Django Patterns

Introduction to decorator applications

Contributors: Corey Oordt

What is a decorator app?

A decorator app is an application that adds functionality to another application without the application’s awareness. It is different than a Python decorator, rather it follows the idea from Design Patterns: Elements of Reusable Object-Oriented Software:

Intent: Attach additional responsibilities to an object dynamically. Decorators provide a flexible alternative to subclassing for extending functionality.

Also Known As: Wrapper

Motivation: Sometimes we want to add responsibilities to individual objects, not to an entire class. A graphical user interface toolkit, for example, should let you add properties like borders or behaviors like scrolling to any user interface component.

One way to add responsibilities is with inheritance. Inheriting a border from another class puts a border around every subclass instance. This is inflexible, however, because the choice of border is made statically. A client can’t control how and when to decorate the component with a border.
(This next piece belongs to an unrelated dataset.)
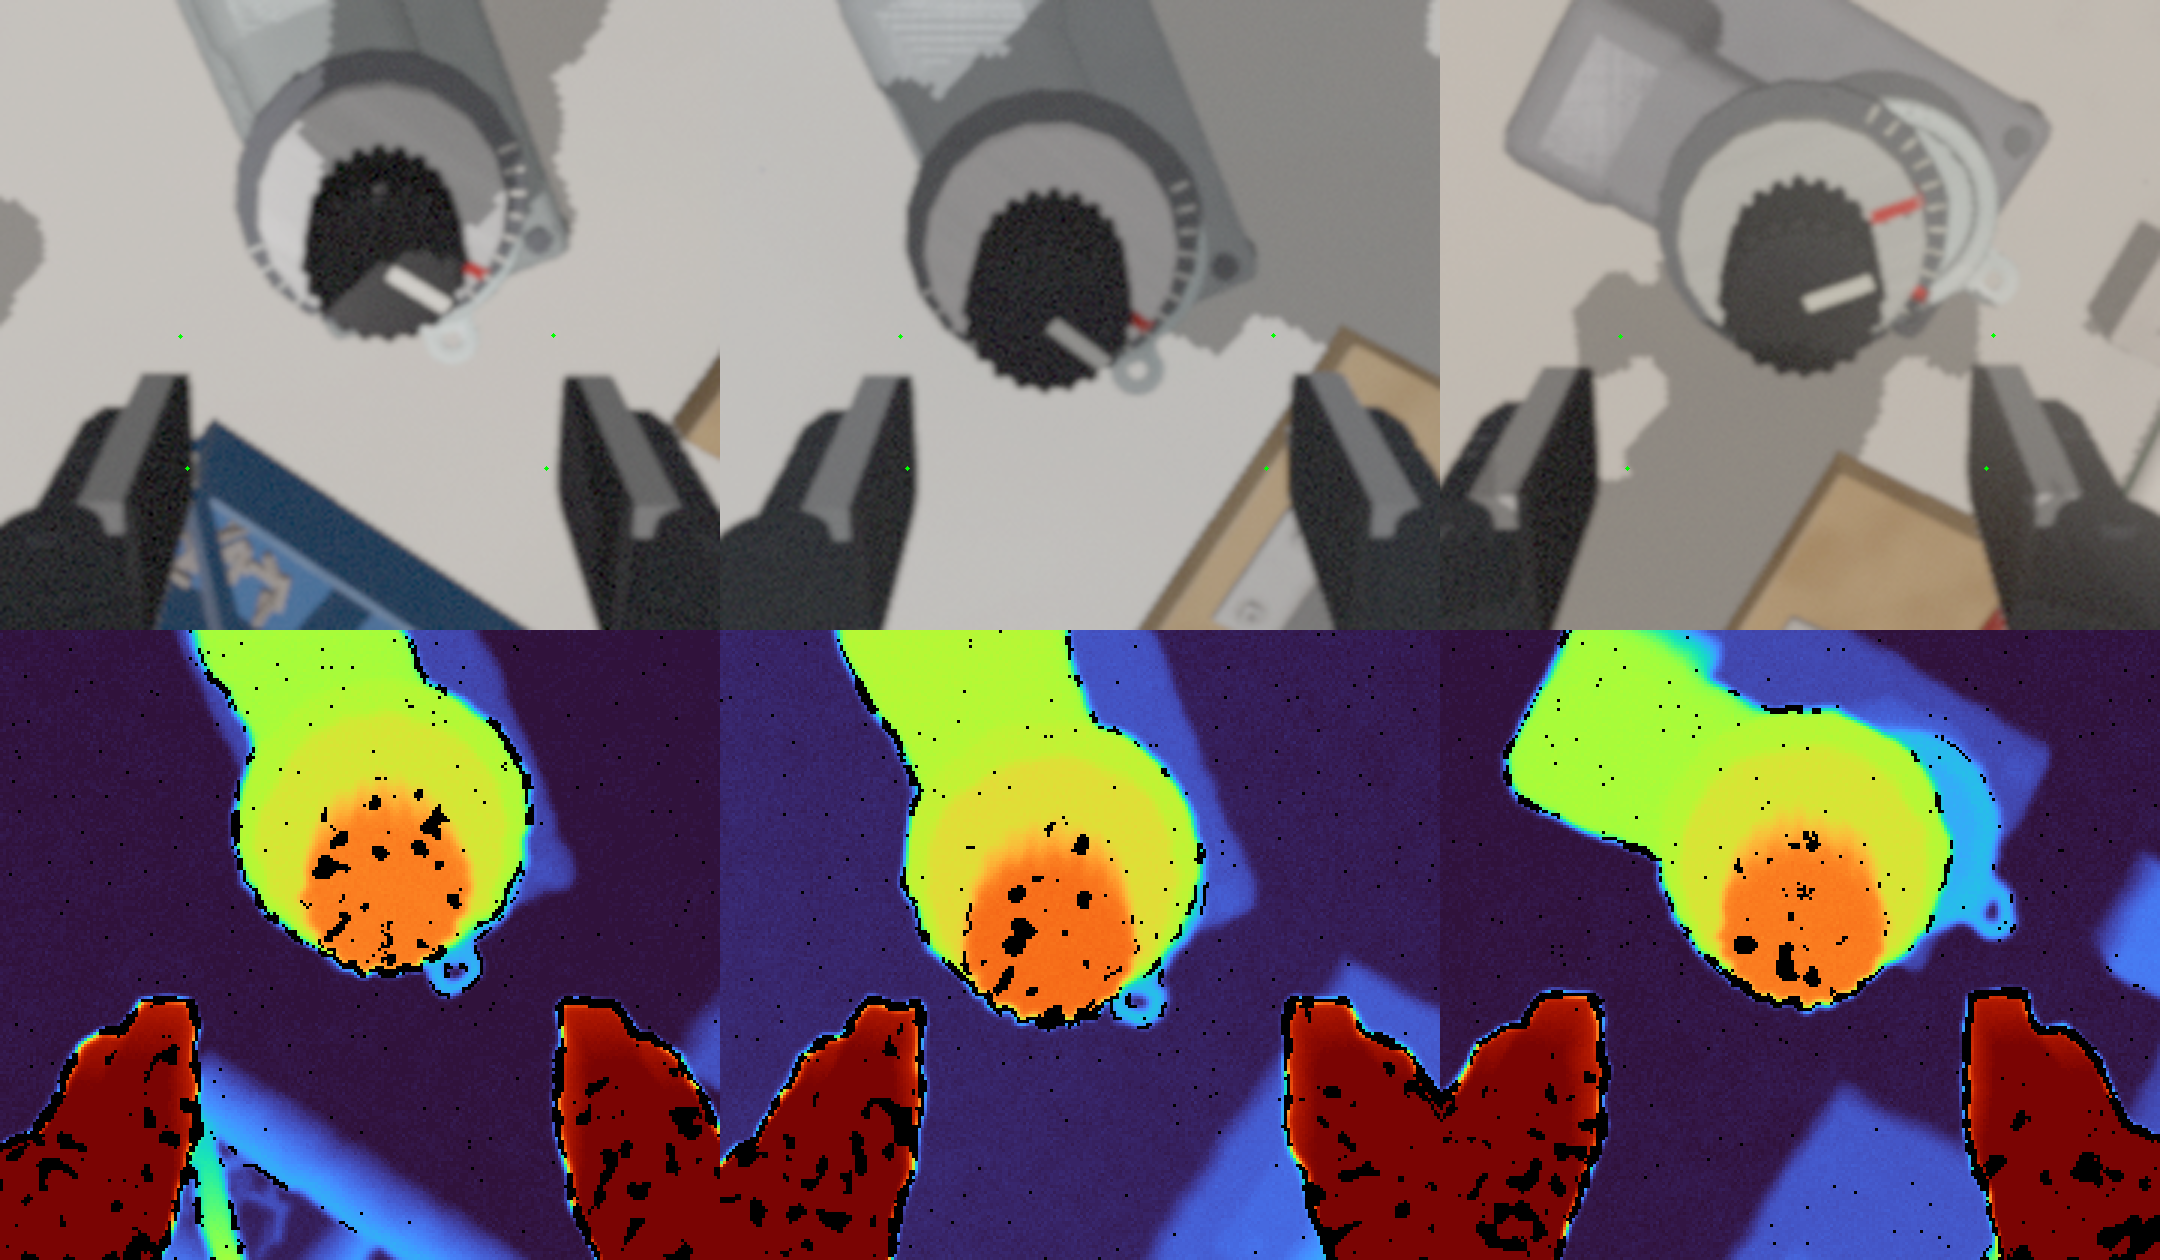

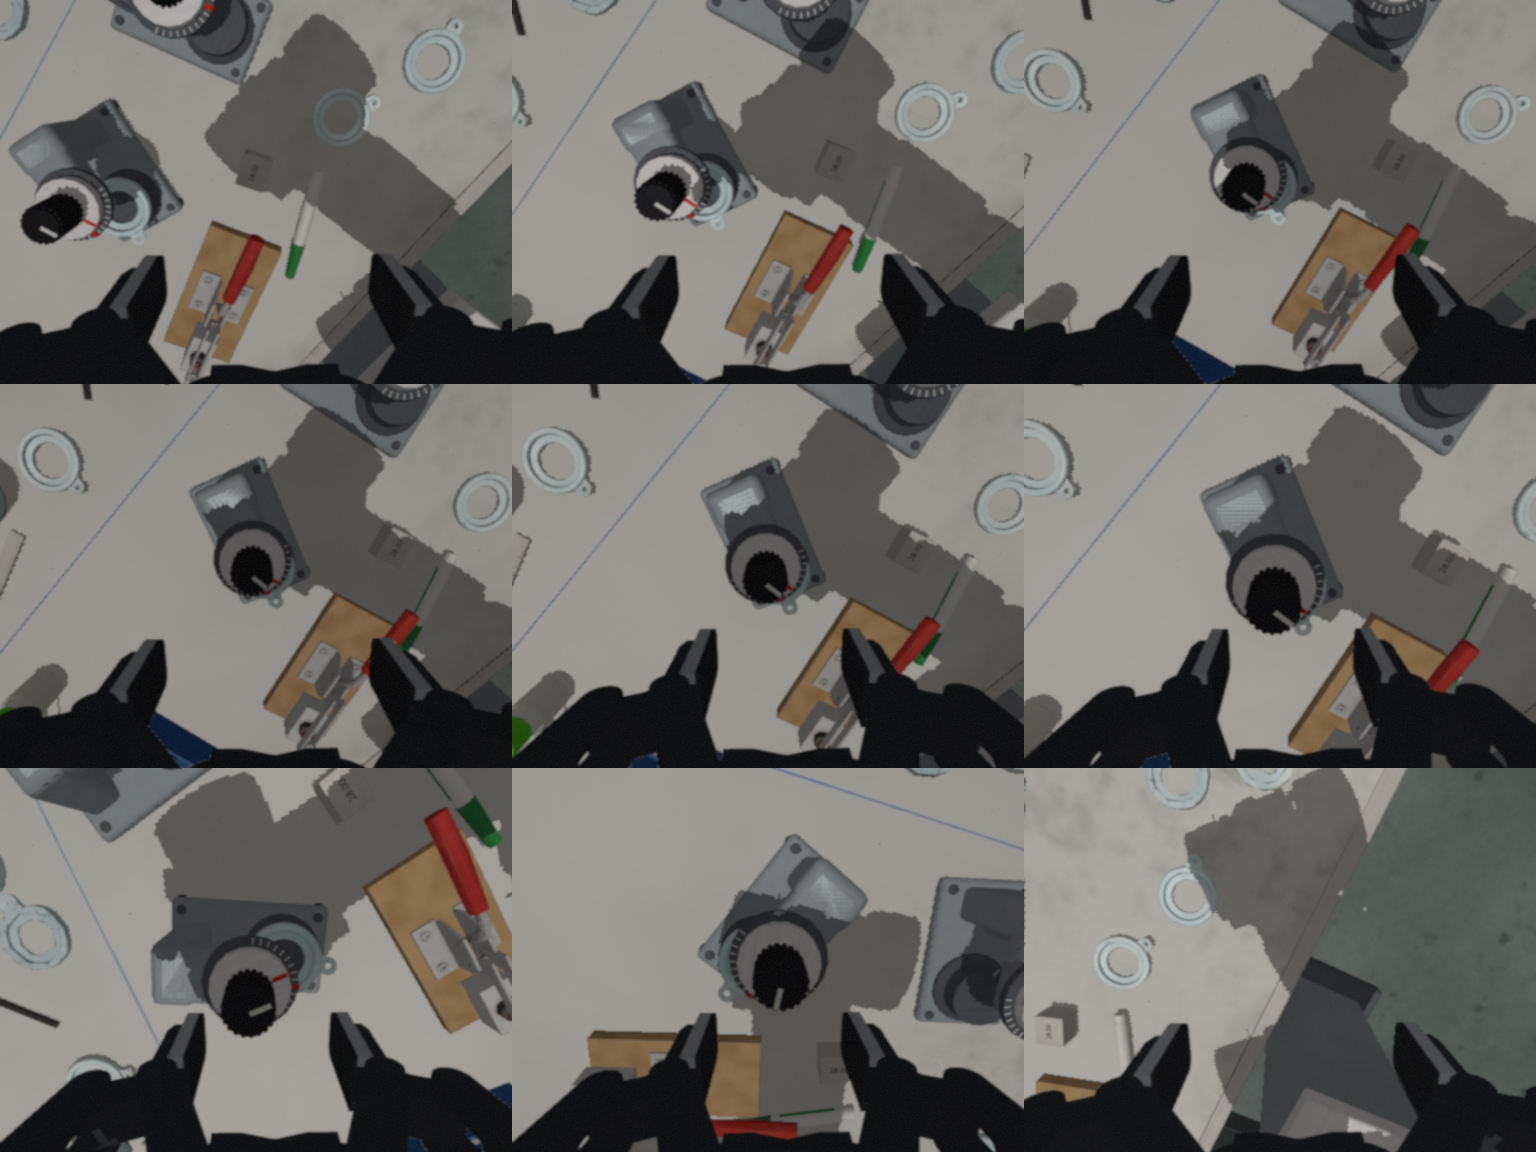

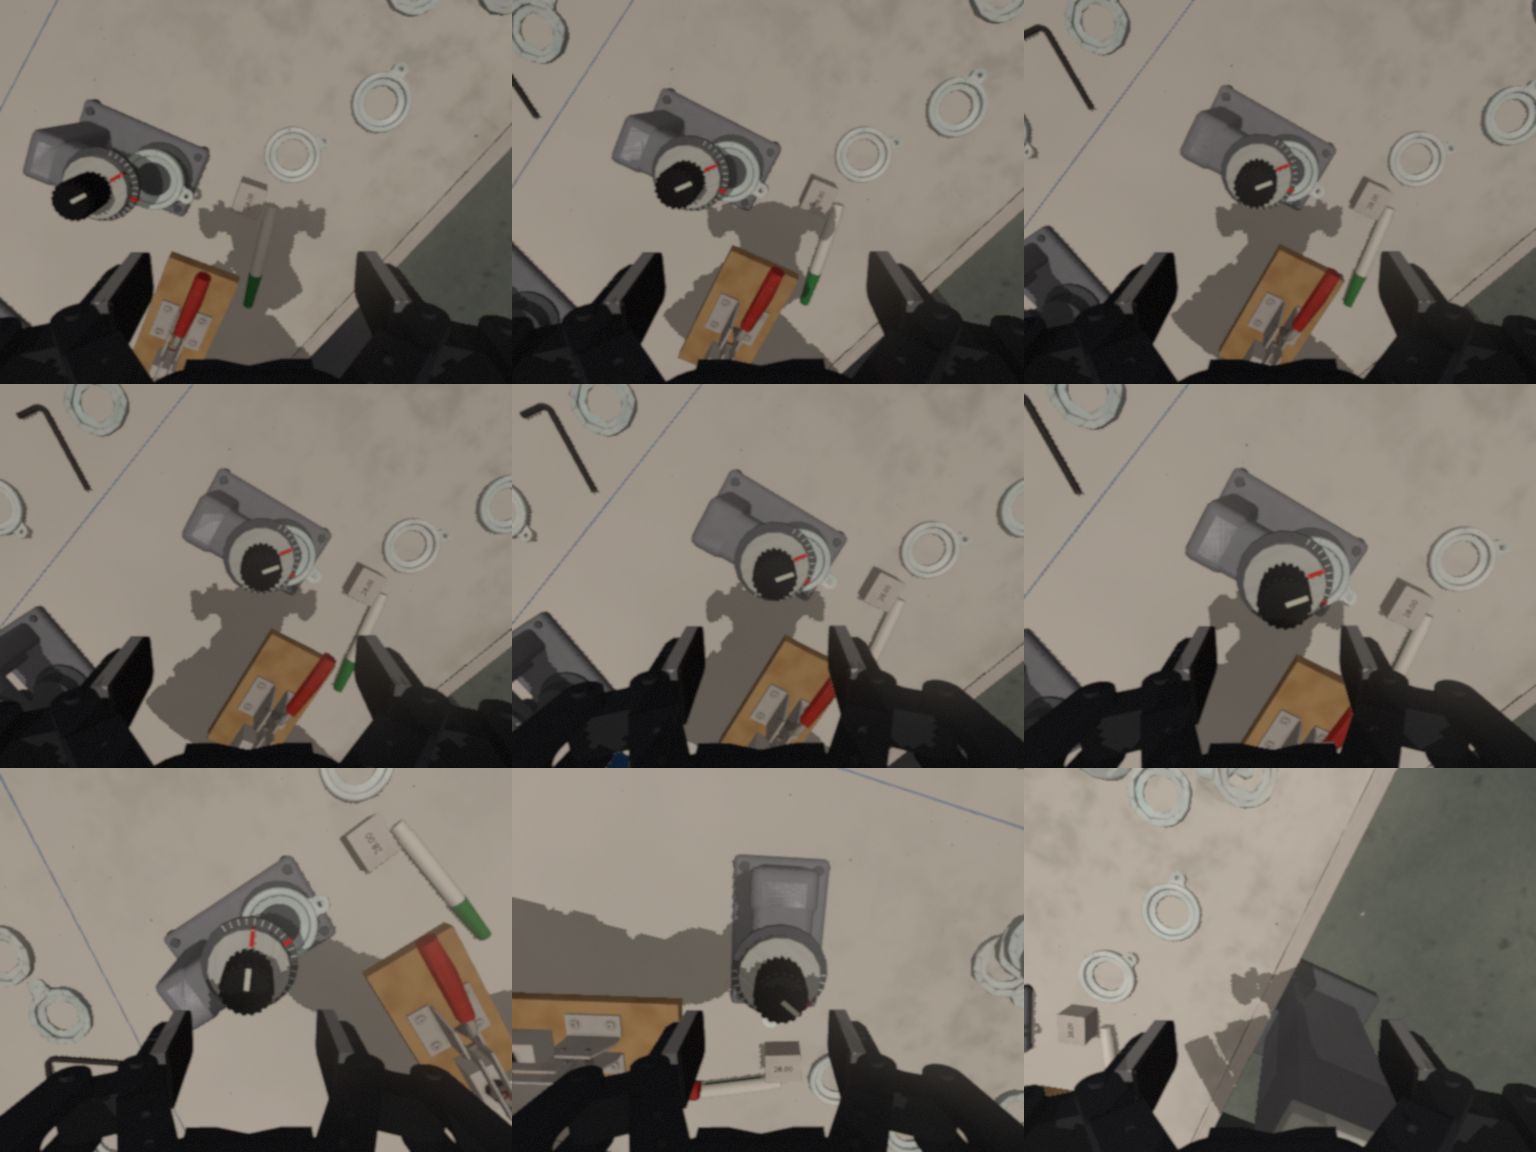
It is different than a true decorator in that Django has no way to wrap models or applications. Instead of wrapping the model, and because we’re using a dynamic language like Python, we will inject independent code into the model at runtime.

Benefits

Abstraction of metadata

When developing an application to manage data, images for example, you include data and metadata. The data is the image, or path to that image. Any other information is metadata.

For this image application, how much metadata do you include? Some metadata may seem straightforward enough to include: name, width, height, resolution and format come to mind. What about less common things such as author, usage license, categories, and tags? And some of that metadata might be shared across other data applications. A video application might also include usage license, categories and tags. Should each application store their metadata separately?

You can design data applications that store minimal amounts of metadata (metadata that is easily extracted from the image, for example) and leave other metadata to specialized decorator applications.

Metadata aggregation

It is likely that you would want to manage taxonomy metadata like categories or tags the same way throughout a project. It’s rather cumbersome if every third-party application allows for a different system for handling it. A decorator application can provide a single way to manage that metadata and aggregate it throughout a project. It is easy then to query all objects, across all applications, that are tagged foo, or are categorized as bar.

Metadata customization

No two projects are alike.” I always say, and that includes how they want to handle metadata. A checkbox stating you have reproduction rights might work in one project while another requires a much more specific licensing description. A decorator app for licensing allows the image application to ignore that bit of metadata in its code. When both apps are included in a project, however, the same image application can show different licensing options, depending on the project configuration.

Alternative data handling

Decorators aren’t just good for metadata; they can also alter how the data is managed. Take an application to handle blog entries, for example. The primary data is the text of the entry. A good question for the application is “How does the user enter text into that field?” Most apps force a decision on the user, such as a markup language such as Textile, reStructuredText, or Markdown or a WYSIWYG editor like TinyMCE.

If no two projects are alike, might that also include text formatting? In one project, the users might want a WYSIWYG editor, while others prefer a specific markup language. A decorator app can manage that for the data app, especially if the data app includes some hooks to make it easier.

Warnings

Django doesn’t have any native way to add functionality to other applications. Therefore accomplishing this task requires modifying class definitions at runtime. Depending on the amount and type of modification, there could be unforeseen consequences.

All the patterns discussed are used in production and heavily tested. Each pattern does significant error checking to make sure any inserted code doesn’t clobber existing functionality.